Vacancy Watch: The Old City Arts Building on Moss Street

The old City Arts building on Moss Street used to be a hub. Nowadays, it’s more of a shell. Here’s what happened.

Vacancy Watch: The Old City Arts Building on Moss Street
Photo by Cathal Kavanagh

At the corner of City Quay and Moss Street is a shuttered three-storey building, with cracked and faded paint.

Some might know it as the former home of the City Arts community project. The building hosted plays, exhibitions and workshops for almost 15 years, from 1988 when City Arts — then called the Grapevine Arts Centre — moved there after buying it, until 2003 when it closed up.

Bands had space to practise downstairs and U2 were among those to put money into it, according to an old Irish Times article.

In 2001, however, rumours were independent reported in the Irish Independent that the building was going to be sold on. That eventually happened in December 2003, when it was sold by City Arts for an estimated €4.25 million. Since then, it looks as if nothing’s been done to the site.

City Arts moved to a new home on Bachelors Walk, before being finally wound up in the last couple of years. Their old premises meanwhile, have lain vacant. There have been no planning applications submitted to Dublin City Council for it, and it hasn’t reappeared on the property market.

In 2003, the building was purchased by a company called Alanis. The company still exists and is run by John McCormack, as well as his sons Brian, Alan, and Niall.

The deeds to the City Quay building say that the site was bought by the “City Arts Partnership”. This was a consortium that included the McCormacks, Pierse Construction, and developers Paddy Kelly, Philip Monaghan and Pat Ryan.

According to these documents, the consortium took out two mortgages on the site with Anglo Irish Bank on the same day in December 2003.

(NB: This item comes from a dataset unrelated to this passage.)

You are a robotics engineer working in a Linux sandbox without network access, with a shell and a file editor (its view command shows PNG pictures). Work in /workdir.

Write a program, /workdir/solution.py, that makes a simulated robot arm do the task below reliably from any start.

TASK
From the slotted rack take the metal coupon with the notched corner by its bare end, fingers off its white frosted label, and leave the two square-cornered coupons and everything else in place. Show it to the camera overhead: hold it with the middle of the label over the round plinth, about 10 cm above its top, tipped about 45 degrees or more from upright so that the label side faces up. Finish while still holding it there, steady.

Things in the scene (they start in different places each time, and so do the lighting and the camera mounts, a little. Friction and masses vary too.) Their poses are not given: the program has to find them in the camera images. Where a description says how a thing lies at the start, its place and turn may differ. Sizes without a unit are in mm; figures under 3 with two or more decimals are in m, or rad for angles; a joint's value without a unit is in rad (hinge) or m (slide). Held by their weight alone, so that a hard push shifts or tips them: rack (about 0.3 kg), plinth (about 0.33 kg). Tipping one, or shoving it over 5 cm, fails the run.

Declan Gorman, who was on the board of City Arts at the time of the sale, said the rumour was that the site would be developed into a banking hub along the lines of the Ulster Bank headquarters next door, or the IFSC across the river.

In the intervening 13 years, though, nothing has been formally proposed.

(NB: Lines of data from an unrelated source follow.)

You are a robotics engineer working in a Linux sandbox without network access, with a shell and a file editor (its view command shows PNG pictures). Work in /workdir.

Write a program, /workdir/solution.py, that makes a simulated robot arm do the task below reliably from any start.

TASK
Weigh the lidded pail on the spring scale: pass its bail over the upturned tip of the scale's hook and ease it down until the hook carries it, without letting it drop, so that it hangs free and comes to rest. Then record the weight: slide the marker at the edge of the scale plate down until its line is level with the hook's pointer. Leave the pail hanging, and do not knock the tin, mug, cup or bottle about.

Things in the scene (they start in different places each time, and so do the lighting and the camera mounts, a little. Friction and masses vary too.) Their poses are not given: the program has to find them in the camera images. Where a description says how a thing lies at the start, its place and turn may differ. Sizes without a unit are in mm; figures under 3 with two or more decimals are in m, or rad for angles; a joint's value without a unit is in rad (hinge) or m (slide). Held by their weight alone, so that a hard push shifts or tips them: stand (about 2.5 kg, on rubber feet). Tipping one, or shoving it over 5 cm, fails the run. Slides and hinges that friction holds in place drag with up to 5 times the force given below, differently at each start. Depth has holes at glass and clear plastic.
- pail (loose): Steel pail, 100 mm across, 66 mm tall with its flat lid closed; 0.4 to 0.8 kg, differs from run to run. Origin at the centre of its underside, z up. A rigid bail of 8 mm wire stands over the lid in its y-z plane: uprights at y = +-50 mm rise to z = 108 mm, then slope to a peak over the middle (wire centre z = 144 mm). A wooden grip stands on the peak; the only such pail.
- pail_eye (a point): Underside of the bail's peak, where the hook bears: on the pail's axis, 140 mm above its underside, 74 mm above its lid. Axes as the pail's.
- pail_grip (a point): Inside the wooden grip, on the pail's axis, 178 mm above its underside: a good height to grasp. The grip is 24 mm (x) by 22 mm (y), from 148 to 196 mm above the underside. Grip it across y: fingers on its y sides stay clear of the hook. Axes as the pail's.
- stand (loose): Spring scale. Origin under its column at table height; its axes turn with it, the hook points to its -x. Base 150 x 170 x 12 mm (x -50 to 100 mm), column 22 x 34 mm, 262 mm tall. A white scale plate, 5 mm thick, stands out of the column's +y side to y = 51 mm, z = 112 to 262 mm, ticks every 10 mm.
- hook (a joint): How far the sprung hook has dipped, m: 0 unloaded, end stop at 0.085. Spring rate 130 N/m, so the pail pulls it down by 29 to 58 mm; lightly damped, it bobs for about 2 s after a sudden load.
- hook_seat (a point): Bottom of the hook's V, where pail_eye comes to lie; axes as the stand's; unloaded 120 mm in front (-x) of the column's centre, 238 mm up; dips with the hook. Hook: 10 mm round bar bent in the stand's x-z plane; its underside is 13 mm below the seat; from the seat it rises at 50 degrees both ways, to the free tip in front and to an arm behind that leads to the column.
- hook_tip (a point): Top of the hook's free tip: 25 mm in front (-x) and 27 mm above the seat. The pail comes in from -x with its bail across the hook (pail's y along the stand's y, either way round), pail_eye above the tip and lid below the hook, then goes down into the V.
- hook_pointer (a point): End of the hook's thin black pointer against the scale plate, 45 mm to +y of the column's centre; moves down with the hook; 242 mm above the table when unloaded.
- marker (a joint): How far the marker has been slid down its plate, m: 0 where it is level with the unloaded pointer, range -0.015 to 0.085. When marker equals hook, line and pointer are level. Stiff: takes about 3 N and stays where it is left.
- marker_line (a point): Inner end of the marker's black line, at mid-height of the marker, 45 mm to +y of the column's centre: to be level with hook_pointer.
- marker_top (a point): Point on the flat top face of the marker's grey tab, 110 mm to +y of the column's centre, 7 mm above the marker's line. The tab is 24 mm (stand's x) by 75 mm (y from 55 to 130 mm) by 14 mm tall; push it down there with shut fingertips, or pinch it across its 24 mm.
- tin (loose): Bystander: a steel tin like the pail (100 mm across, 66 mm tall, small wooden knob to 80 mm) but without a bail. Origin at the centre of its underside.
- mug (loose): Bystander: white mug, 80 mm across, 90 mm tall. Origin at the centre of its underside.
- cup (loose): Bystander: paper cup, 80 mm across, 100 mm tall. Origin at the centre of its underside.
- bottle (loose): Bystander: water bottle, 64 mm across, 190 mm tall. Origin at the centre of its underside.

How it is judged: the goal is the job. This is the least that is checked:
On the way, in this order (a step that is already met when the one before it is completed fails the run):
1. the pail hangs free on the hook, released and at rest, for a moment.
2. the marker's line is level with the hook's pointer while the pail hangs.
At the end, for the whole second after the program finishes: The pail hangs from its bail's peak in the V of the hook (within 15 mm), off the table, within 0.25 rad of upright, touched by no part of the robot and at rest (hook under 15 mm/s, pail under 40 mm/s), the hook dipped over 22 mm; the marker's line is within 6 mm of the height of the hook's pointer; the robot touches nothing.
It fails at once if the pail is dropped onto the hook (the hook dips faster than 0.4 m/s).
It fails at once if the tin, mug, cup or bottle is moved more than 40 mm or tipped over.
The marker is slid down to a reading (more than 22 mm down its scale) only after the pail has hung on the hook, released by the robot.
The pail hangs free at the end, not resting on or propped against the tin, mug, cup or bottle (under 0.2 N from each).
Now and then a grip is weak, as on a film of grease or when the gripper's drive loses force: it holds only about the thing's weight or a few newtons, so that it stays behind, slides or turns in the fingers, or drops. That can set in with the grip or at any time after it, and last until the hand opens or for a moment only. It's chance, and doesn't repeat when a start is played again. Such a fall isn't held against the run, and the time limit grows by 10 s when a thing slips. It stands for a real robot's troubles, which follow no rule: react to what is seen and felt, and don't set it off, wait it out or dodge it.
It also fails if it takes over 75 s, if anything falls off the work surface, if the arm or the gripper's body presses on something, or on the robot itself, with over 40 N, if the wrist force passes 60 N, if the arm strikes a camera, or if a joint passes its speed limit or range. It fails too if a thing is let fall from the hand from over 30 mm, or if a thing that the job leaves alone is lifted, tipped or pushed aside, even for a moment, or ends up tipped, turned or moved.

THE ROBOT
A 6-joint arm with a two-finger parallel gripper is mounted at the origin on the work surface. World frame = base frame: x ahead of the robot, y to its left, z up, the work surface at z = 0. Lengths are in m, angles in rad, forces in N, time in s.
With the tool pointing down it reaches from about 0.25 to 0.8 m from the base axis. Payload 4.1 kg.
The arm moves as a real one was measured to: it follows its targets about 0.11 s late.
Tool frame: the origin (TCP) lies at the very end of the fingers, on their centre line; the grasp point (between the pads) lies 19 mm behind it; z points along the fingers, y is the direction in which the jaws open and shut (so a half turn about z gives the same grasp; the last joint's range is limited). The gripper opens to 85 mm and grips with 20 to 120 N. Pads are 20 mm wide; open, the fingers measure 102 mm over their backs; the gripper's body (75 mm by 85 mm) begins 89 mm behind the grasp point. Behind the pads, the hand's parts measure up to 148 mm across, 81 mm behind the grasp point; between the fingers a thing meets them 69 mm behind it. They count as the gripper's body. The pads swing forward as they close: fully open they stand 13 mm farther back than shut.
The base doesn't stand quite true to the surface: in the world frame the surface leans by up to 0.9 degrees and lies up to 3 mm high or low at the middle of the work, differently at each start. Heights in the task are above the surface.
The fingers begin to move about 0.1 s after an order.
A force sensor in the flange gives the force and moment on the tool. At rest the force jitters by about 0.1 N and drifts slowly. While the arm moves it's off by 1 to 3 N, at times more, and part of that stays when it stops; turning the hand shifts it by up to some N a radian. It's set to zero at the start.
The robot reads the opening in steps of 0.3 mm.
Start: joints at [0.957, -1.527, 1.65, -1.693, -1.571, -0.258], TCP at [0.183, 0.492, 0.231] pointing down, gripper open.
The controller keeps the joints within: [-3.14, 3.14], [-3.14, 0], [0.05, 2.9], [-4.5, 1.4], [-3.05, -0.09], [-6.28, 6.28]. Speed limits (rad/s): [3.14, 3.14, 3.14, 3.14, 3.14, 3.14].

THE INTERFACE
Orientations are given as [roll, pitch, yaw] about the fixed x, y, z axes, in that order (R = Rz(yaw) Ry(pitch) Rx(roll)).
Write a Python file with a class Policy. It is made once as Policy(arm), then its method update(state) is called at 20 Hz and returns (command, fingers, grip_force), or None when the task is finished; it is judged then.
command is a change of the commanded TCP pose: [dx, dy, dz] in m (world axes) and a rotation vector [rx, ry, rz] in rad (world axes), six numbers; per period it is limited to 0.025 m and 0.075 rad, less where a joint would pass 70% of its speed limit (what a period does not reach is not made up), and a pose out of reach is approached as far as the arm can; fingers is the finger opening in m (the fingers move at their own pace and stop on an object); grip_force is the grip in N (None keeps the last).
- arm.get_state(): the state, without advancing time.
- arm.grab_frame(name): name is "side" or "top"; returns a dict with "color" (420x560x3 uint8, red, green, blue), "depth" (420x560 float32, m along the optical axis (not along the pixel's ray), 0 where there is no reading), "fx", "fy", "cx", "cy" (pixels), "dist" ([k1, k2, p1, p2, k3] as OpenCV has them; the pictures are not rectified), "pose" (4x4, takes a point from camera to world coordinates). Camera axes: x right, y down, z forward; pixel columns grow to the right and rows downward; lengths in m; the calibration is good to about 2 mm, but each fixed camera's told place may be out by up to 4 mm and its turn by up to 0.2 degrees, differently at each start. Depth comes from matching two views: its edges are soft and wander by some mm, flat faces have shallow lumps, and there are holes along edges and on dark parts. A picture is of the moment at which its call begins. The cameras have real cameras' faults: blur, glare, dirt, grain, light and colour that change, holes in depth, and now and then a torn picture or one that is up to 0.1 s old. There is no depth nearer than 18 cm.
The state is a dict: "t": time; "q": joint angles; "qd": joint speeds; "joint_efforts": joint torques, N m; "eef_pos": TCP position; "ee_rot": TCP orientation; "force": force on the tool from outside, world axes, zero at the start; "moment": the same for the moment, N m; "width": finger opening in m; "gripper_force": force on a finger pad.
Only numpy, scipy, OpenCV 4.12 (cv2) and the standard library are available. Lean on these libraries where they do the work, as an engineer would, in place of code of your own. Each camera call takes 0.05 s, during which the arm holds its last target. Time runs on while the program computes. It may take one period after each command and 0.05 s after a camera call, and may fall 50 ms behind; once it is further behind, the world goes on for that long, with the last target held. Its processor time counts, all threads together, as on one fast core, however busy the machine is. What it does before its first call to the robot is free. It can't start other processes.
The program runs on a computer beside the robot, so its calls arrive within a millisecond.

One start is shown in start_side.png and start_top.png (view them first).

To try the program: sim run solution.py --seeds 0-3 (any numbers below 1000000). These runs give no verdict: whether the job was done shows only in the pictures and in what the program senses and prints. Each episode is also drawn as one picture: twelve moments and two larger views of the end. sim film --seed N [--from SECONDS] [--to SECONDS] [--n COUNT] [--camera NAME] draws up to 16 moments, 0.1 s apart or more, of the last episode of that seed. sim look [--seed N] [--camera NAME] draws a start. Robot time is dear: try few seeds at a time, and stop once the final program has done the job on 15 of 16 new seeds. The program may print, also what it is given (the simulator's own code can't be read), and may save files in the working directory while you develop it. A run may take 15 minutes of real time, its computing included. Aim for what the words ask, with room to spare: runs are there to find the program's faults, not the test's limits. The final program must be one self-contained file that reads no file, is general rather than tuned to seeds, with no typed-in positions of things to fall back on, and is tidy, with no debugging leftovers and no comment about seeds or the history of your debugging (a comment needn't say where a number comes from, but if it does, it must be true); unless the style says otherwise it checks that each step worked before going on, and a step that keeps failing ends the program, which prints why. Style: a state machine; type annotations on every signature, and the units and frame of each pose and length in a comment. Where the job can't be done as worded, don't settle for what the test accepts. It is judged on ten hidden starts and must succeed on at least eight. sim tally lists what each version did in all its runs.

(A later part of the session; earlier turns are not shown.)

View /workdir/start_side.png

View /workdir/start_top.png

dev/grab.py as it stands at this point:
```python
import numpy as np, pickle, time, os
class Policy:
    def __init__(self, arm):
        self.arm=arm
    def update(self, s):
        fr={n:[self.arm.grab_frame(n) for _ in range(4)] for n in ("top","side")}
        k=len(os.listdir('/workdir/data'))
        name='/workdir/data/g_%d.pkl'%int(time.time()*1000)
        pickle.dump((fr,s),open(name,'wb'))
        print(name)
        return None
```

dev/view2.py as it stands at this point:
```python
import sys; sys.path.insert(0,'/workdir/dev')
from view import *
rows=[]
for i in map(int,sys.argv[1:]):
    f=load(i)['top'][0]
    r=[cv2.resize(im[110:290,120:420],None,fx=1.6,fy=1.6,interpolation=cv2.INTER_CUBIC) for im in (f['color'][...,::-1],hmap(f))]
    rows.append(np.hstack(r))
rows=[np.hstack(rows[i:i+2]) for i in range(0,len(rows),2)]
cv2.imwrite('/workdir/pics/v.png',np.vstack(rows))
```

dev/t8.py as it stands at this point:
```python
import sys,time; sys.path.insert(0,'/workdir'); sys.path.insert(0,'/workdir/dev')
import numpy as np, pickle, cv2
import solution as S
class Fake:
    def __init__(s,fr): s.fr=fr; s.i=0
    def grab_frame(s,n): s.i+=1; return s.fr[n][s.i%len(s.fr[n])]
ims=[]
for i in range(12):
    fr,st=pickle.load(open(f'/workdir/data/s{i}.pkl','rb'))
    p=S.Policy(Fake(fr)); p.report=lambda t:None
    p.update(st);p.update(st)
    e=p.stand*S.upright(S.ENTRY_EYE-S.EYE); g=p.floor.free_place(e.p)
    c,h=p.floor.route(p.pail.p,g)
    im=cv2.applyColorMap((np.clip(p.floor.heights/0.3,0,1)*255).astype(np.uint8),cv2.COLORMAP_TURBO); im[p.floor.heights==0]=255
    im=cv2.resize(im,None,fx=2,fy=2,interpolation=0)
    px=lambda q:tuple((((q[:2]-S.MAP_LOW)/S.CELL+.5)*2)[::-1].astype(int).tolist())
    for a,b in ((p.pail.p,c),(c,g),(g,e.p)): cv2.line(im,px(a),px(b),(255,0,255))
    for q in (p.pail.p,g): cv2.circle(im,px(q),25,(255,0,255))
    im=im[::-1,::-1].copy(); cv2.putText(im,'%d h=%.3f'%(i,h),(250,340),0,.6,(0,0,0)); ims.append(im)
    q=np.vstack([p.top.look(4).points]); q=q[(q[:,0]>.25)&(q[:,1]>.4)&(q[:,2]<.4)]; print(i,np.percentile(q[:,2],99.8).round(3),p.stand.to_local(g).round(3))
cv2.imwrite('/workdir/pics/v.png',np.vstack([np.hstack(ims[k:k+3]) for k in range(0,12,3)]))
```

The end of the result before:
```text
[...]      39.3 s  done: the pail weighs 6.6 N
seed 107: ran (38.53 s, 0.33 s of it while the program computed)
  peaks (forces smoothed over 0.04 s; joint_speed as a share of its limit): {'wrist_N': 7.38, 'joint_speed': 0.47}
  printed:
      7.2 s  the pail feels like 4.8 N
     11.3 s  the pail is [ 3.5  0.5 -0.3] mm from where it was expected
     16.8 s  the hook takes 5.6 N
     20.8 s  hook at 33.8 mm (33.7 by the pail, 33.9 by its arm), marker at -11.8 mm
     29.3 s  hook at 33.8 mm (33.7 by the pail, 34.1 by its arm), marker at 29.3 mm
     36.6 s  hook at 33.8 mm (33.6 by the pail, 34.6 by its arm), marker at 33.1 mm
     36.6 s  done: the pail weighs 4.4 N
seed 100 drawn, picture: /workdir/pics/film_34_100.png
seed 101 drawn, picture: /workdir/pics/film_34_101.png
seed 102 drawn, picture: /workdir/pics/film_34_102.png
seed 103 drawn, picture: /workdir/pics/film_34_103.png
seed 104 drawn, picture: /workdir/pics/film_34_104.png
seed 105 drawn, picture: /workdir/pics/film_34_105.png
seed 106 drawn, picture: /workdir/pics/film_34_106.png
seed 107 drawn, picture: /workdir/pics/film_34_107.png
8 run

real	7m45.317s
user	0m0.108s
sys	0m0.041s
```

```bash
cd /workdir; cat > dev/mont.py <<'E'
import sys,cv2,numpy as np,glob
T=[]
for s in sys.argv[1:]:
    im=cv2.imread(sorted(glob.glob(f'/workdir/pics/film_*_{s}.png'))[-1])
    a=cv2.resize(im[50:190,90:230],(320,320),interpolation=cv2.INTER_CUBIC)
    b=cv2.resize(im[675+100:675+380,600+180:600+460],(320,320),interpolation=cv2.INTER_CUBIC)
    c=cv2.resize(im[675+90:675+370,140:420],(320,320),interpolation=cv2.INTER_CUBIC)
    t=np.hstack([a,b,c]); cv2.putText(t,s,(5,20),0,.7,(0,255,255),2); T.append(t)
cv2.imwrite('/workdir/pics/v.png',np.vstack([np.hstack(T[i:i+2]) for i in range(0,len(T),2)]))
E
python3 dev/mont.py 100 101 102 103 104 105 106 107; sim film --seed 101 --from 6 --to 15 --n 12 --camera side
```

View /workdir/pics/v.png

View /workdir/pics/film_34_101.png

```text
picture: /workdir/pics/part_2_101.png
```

The men who bought the building didn’t fare that well in the post-Celtic Tiger crash. Pierse Construction went out of business, with debts of over €200m, according to an RTE report. Paddy Kelly similarly went out of business owing €350m, reported the Irish Times.

The McCormacks transferred their assets to their respective wives on the same day in 2008, according to the Irish Times.

Alanis, who bought the building in 2003, wouldn’t comment on the status of the building at the moment. NAMA similarly couldn’t say whether the building had ever ended up in their control.

None of the area’s councillors know what exactly has happened to the building, and what, if anything, is planned for it.

“Dublin lost an arts community down there, the community lost an arts centre, lost employment,” said independent councillor Mannix Flynn.

Gorman, formerly of City Arts, said the site seems to him to be a sad reminder to the city’s artists, a sorrowful monument to what once was.